Eulogy for Gwendoline Frances Stevens

A life cherished

Mum would sit by the window in the last few months of her life and watch the blossom turn on the tree outside and the birds play. She would be annoyed that she could no longer paint or embroider her teddy bears however she could still read. So she did that.

The last book she read was titled ‘Death of a nurse’ and she had a school girl twinkle in her eye when she showed me. It was being read just before that final fateful hospital trip.

A comedian til the end.

It was during that last hospital trip, and after we learnt she was to go home to palliative care, that she wanted to reassure me that she’d had a wonderful life and that we’d all be OK. But she was ready to go. She disliked COVID a lot and the isolation it created.

On reflection, she was right about her life.

86 wonderful years.

Her eldest sisters are Sheila (watching via Zoom from Swan Hill with her daughter, my cousin, Kathy), Joy (now deceased but who lived in England) and Valerie (the youngest sister who still lives in Queensland).

She was the loving wife of Eric – who she used to call Steve

She is the adored mother and mother-in-law of…
Susan and Dean (who live in Clare)
Maureen and James (who live in Swan Hill, Victoria and are also watching via Zoom)
And twins – Helen (Charlie – me) and Wade.

She is the cherished Nana of…
Sally and Rhiannon – the children of Sue
Ramon and Karrina – the children of Maureen
Amber and Jessika-May – my children

She has 5 great-grandchildren who she loved very much – and with who she cherished her visits, letters and facetime chats with.

Like in any lifetime, for mum there were ups and downs. We all have our moments, some that are perfect, and some that are not.

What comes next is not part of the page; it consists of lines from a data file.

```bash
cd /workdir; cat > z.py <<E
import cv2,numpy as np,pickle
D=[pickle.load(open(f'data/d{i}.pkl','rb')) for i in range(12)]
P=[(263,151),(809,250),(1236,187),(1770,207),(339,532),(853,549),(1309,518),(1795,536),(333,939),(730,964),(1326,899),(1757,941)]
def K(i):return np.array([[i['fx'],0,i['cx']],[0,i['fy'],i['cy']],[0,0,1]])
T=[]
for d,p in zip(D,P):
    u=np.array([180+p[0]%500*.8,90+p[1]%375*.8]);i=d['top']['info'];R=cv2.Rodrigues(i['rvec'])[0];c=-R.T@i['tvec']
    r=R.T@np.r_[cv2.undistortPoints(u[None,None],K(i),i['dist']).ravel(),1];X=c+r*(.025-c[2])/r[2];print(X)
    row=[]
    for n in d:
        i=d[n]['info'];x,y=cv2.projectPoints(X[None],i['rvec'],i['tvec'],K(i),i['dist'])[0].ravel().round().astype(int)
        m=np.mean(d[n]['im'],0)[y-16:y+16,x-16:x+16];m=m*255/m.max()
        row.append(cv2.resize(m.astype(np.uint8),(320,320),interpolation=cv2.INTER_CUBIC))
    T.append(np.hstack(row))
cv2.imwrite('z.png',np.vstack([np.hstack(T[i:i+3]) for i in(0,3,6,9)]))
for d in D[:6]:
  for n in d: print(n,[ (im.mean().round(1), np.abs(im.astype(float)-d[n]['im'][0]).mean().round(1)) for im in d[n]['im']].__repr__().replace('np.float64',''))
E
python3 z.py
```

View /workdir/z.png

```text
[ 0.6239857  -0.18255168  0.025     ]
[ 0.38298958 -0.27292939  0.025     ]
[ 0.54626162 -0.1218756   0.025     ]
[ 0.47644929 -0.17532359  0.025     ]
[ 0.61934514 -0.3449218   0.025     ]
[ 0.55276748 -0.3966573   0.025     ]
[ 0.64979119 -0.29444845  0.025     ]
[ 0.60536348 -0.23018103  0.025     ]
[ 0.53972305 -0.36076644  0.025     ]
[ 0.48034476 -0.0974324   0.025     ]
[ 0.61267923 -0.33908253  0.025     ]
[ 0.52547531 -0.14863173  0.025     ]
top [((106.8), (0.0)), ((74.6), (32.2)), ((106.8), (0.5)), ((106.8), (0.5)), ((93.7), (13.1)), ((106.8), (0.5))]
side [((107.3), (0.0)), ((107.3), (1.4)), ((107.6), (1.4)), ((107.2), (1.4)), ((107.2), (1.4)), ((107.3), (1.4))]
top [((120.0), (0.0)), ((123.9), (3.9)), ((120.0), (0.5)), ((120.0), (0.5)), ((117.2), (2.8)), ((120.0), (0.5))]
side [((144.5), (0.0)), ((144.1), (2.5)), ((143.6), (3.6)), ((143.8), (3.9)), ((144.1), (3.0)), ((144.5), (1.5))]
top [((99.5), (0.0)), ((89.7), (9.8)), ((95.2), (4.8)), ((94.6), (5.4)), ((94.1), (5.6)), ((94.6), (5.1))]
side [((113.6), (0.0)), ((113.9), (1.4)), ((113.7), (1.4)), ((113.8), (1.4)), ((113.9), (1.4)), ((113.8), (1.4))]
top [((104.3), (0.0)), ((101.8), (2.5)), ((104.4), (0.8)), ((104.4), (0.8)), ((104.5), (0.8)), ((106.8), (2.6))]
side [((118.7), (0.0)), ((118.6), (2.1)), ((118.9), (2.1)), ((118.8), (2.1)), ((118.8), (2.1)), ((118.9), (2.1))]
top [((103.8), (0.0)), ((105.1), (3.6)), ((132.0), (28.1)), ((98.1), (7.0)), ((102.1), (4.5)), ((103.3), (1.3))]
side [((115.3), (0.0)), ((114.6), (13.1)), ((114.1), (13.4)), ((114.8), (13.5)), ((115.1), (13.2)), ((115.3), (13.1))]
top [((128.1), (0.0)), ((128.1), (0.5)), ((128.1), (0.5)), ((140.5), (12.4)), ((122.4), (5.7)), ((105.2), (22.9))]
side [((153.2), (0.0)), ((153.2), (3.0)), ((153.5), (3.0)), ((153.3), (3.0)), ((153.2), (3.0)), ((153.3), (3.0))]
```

It’s very true that it had saddened me over her final years when people spoke to her differently (or like a child) because “she was living in aged care” (especially in the hospitals) because in the main, to me she was still as sharp as a tac and the “she who must be obeyed” mother from my youth.

There were the occasional moments of failings sure, generally when her health faltered, but it wouldn’t last. She was very sure of herself and her mind, right til the end.

Reminiscing these past few days has reminded me again of the wonderful life she gave us.

It brought home fully that she was sooooooo much more than her aged care years which have been such a huge part of my own life and focus these past 10 years.

Growing up we had a firm but fair upbringing. Dad was firm. Mum was fair.

She was the one who made our house a home. She baked cookies, held discussion groups around the kitchen table, learnt all the kids names, drank Sherry with the school teachers, made clothes, patchwork quilts and teddies, and sent us to sunday school so she could have a sleep in on a Sunday.

She was human.

But she was heaps of fun to have as a mum and she encouraged us to always do the right thing. Of course we all had our moments when we didn’t do the right thing, and the odd slipper would follow us down the hall (its ok she was a bad aim).

Doing the right thing included her expectations from her aged care home. We counted no less than 30 feedback forms in her room PLUS she kept a book of dates and times when they didn’t live up to those expectations.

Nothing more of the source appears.